The Ladybug3 is a FireWire (IIDC-1394) camera while the Ladybug5 is a USB 3.1 camera. However, the IIDC-based control and status registers in the camera firmware, which are accessed by Point Grey’s Ladybug API, remain mostly the same between the cameras. As a result, upgrading an application from the Ladybug3 FireWire to the Ladybug5 USB 3.1 should be fairly straightforward.
Among the factors to consider are supported pixels formats and modes. The Ladybug5 offers a raw image format that has no on-camera image processing; all image processing is performed on the PC. This allows users to fine tune their output settings as a separate step after image acquisition.

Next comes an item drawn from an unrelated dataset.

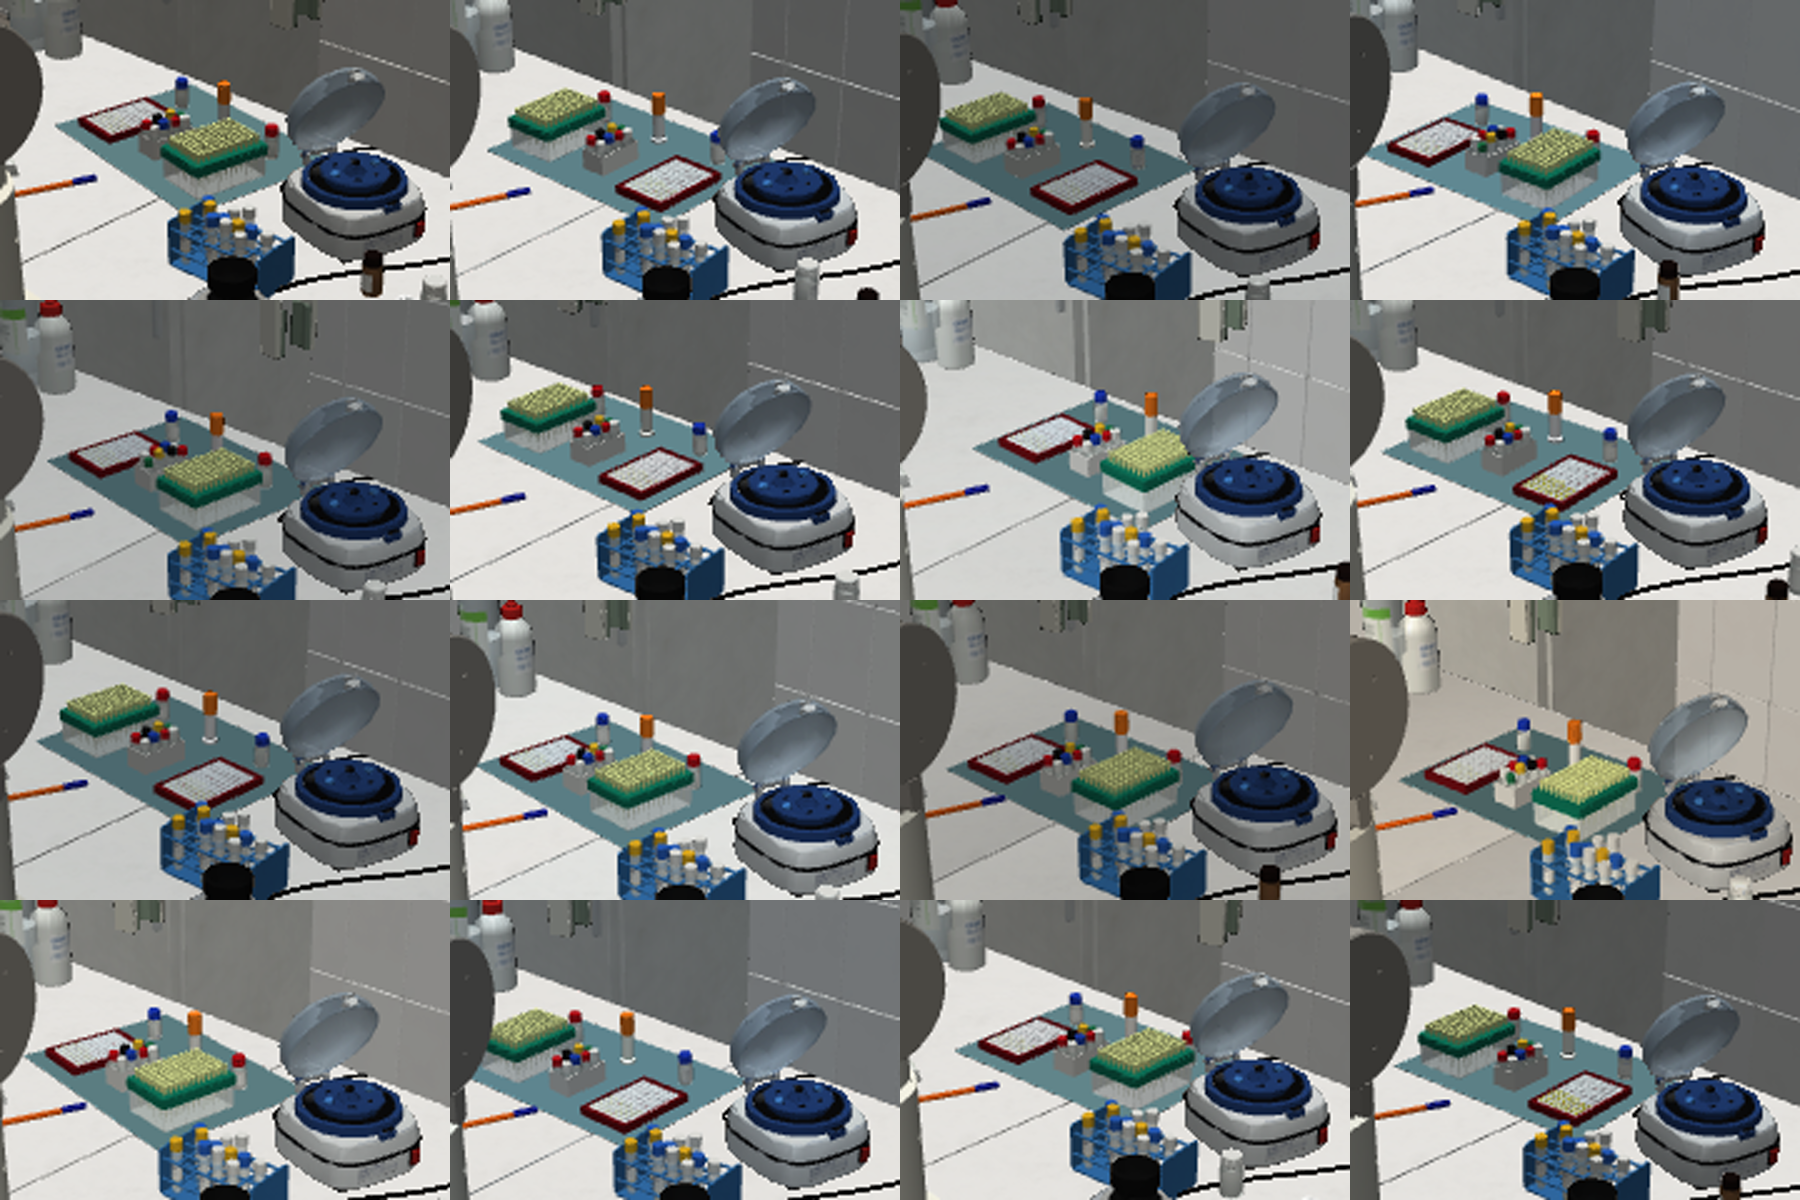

How does the performance compare?
Data throughput on the IIDC-1394b bus is 800 Mb/s while on the USB 3.1 network it is 5 Gbit/s.
Ladybug5 Image Processing Pipeline
Image Processing
For both Ladybug3 and Ladybug5, when using Raw8 or JPEG8 pixel formats, some image processing is done on the camera during capture before being output to the PC. Additional post processing is then performed on the PC.
For Ladybug5 when using Raw12, RAW16, or JPEG12 pixel formats, most of the image processing is done on the PC. This processing is done as part of ladybugConvertImage(). This allows users to fine tune the output settings independently from image capture.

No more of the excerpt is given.